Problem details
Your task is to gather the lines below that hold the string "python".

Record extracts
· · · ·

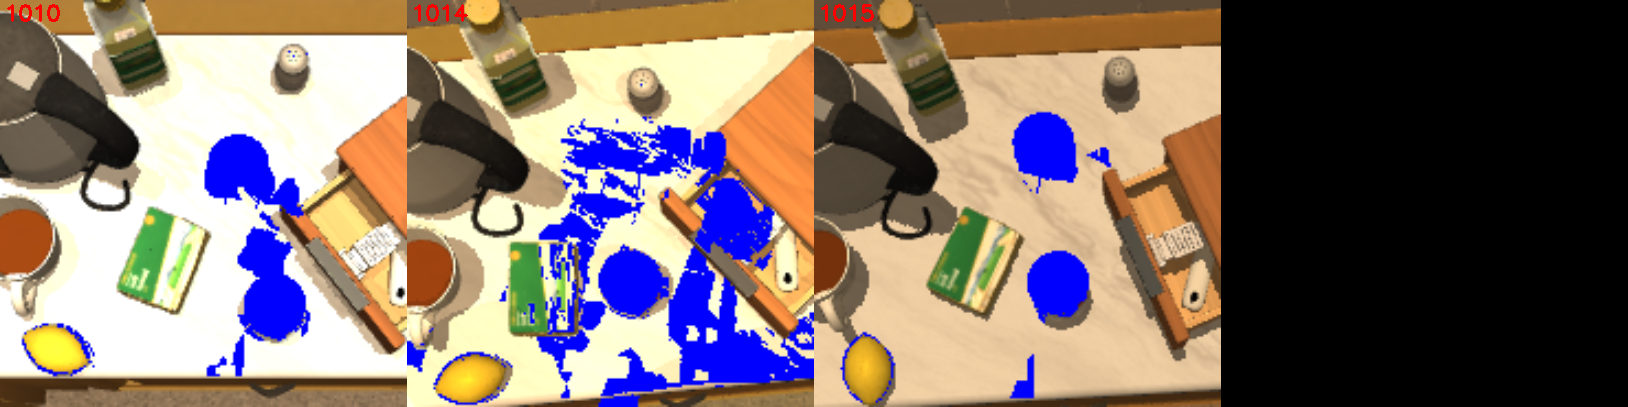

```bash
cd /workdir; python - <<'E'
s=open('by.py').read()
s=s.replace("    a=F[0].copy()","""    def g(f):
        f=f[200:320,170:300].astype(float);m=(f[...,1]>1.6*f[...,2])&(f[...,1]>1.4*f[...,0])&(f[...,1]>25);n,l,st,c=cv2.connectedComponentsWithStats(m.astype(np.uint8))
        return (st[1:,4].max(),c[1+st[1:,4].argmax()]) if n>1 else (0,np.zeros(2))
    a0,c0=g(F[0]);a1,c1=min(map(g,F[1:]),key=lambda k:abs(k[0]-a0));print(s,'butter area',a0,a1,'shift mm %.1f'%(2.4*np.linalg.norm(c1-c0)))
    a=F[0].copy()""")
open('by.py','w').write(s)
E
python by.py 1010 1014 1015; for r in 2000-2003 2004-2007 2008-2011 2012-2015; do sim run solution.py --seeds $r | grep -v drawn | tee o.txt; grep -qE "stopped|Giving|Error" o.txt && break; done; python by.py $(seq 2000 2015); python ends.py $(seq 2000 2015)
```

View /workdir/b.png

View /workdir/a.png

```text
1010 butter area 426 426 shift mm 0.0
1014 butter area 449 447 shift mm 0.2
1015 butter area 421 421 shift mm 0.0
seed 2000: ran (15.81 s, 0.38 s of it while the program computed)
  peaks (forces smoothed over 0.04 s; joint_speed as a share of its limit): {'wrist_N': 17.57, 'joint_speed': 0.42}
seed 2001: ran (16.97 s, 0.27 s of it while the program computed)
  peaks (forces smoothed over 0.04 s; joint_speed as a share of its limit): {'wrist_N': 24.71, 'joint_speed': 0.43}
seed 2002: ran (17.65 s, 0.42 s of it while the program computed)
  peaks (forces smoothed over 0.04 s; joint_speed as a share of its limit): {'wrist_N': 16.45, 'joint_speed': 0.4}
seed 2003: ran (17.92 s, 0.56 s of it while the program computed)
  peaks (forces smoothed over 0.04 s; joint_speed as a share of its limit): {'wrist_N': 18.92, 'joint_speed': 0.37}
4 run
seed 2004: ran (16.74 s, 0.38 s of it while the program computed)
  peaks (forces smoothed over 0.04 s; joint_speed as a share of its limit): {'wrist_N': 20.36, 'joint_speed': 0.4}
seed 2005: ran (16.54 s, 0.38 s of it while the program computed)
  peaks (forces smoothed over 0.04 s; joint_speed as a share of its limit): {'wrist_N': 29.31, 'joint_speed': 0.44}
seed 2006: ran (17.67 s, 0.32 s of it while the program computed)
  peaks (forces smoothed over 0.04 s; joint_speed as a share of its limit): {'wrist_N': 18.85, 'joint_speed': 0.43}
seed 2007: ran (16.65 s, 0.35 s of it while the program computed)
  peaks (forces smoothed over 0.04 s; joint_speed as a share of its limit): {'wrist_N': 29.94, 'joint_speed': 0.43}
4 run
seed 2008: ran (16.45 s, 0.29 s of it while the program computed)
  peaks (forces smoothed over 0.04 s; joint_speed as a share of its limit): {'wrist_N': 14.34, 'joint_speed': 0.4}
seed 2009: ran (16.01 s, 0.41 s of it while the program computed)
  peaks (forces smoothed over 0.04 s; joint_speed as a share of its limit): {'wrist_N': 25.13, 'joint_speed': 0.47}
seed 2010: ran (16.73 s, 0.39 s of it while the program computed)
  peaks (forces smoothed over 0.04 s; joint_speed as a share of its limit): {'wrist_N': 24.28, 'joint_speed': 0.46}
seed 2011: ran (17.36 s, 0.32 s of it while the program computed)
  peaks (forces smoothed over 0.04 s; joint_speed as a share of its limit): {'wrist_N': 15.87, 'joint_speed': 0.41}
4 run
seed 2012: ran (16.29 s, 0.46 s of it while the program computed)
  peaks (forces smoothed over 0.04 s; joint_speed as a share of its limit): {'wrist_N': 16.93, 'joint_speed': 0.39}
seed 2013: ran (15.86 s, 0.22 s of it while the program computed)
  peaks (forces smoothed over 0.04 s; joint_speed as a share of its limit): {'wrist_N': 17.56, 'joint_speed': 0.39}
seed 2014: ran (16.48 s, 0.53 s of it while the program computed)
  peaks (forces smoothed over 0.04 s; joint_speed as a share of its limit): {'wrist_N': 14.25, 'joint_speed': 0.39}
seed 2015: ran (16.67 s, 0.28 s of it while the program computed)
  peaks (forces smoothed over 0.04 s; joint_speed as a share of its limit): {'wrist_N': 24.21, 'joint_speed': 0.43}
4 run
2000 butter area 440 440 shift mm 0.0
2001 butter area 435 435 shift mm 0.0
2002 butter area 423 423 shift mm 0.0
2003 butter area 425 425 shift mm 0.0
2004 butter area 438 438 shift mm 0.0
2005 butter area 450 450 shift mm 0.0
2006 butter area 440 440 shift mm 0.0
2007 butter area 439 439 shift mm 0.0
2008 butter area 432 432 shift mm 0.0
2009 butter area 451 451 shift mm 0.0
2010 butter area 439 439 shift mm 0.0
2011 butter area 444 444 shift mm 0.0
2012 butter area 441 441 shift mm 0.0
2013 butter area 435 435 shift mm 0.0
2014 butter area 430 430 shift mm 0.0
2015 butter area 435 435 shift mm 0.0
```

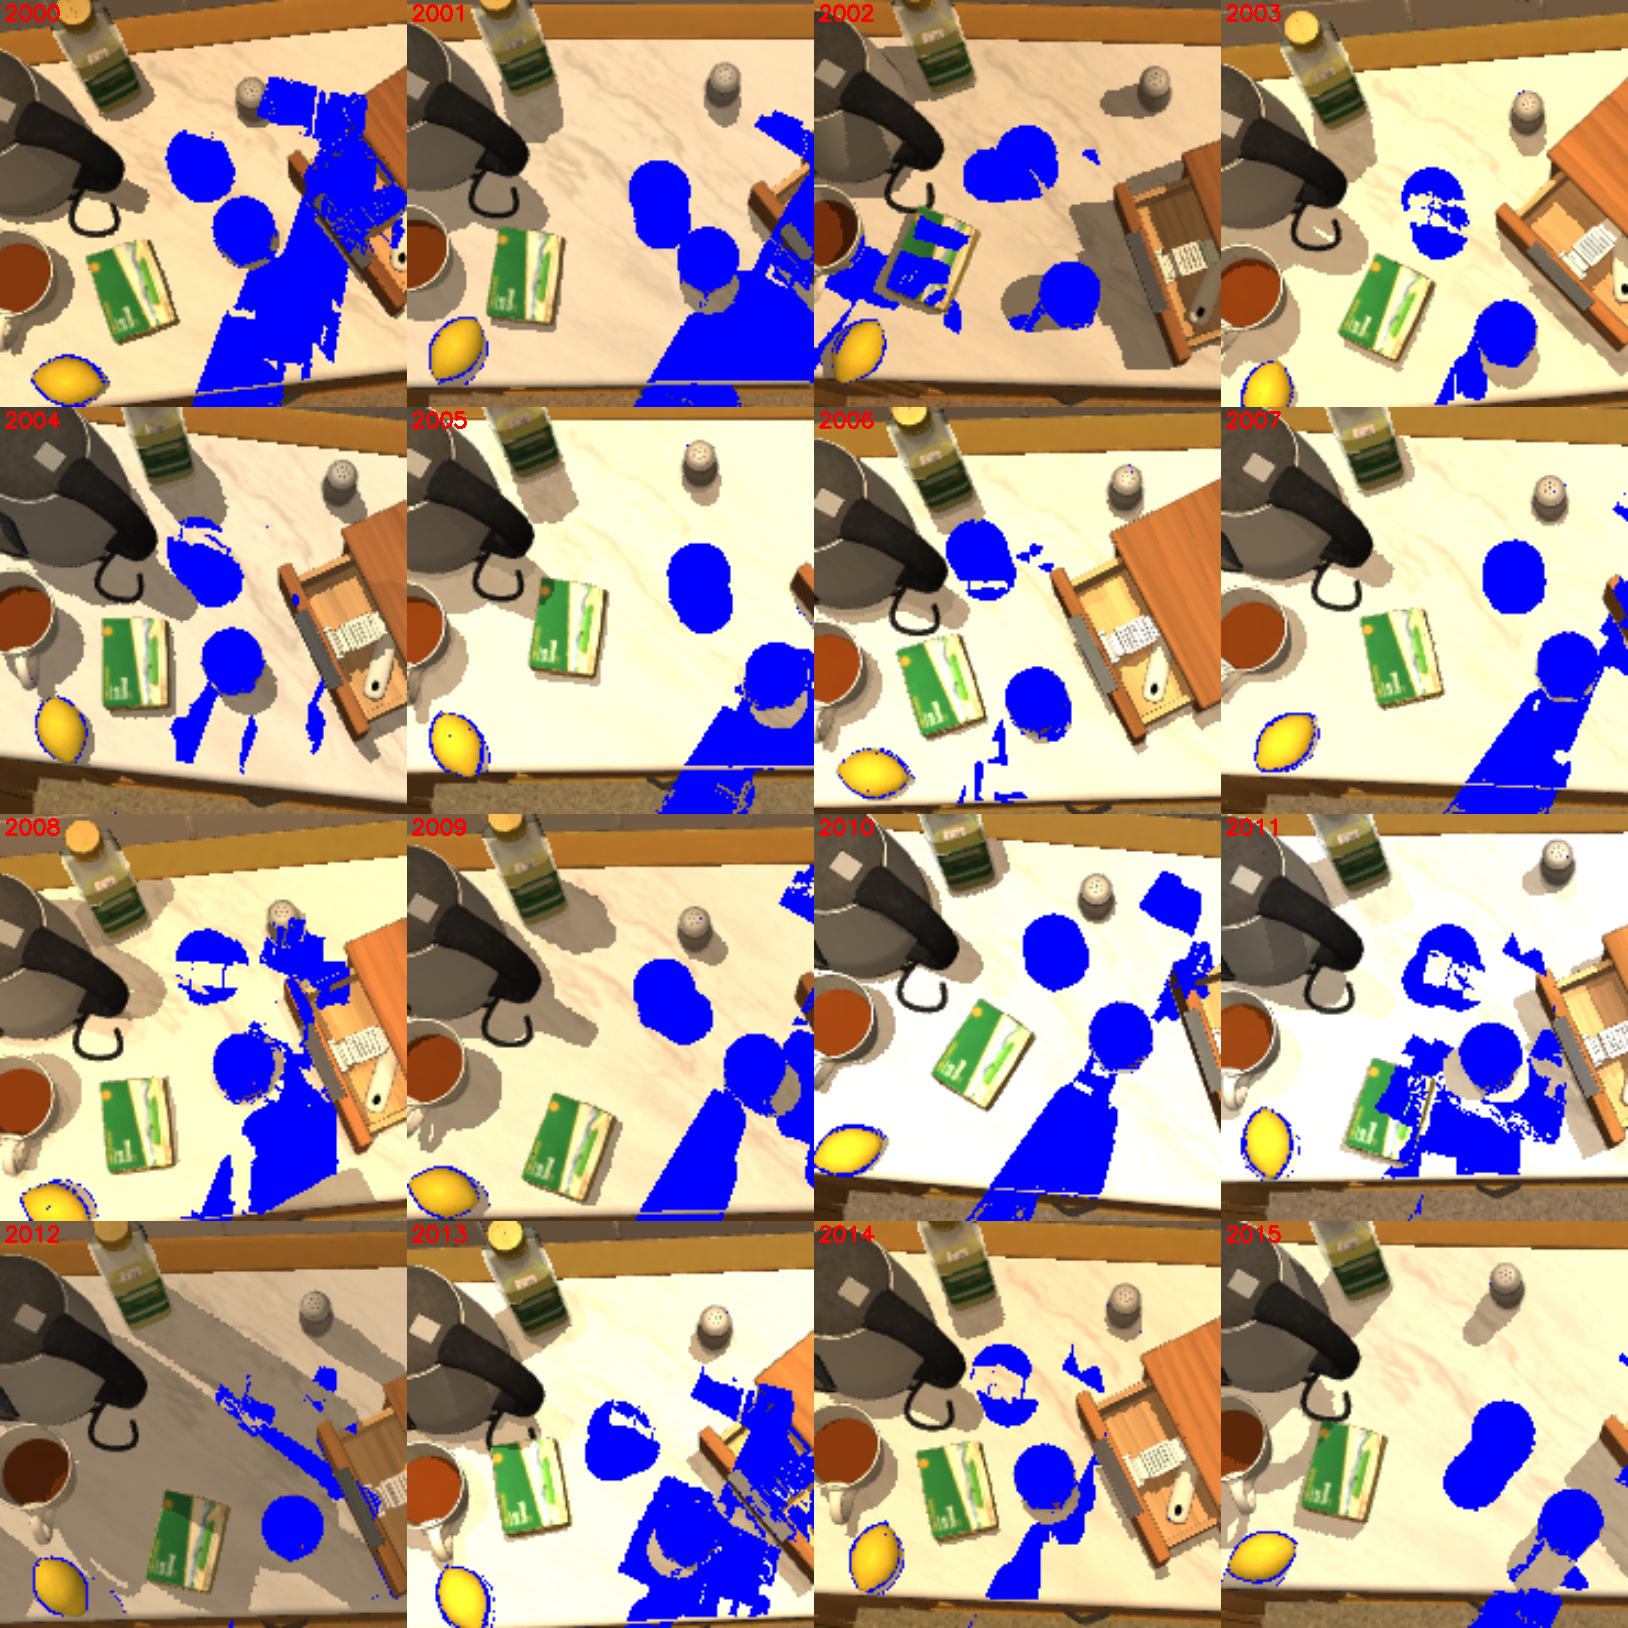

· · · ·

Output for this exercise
cd /workdir; python - <<'E'
python by.py 1010 1014 1015; for r in 2000-2003 2004-2007 2008-2011 2012-2015; do sim run solution.py --seeds $r | grep -v drawn | tee o.txt; grep -qE "stopped|Giving|Error" o.txt && break; done; python by.py $(seq 2000 2015); python ends.py $(seq 2000 2015)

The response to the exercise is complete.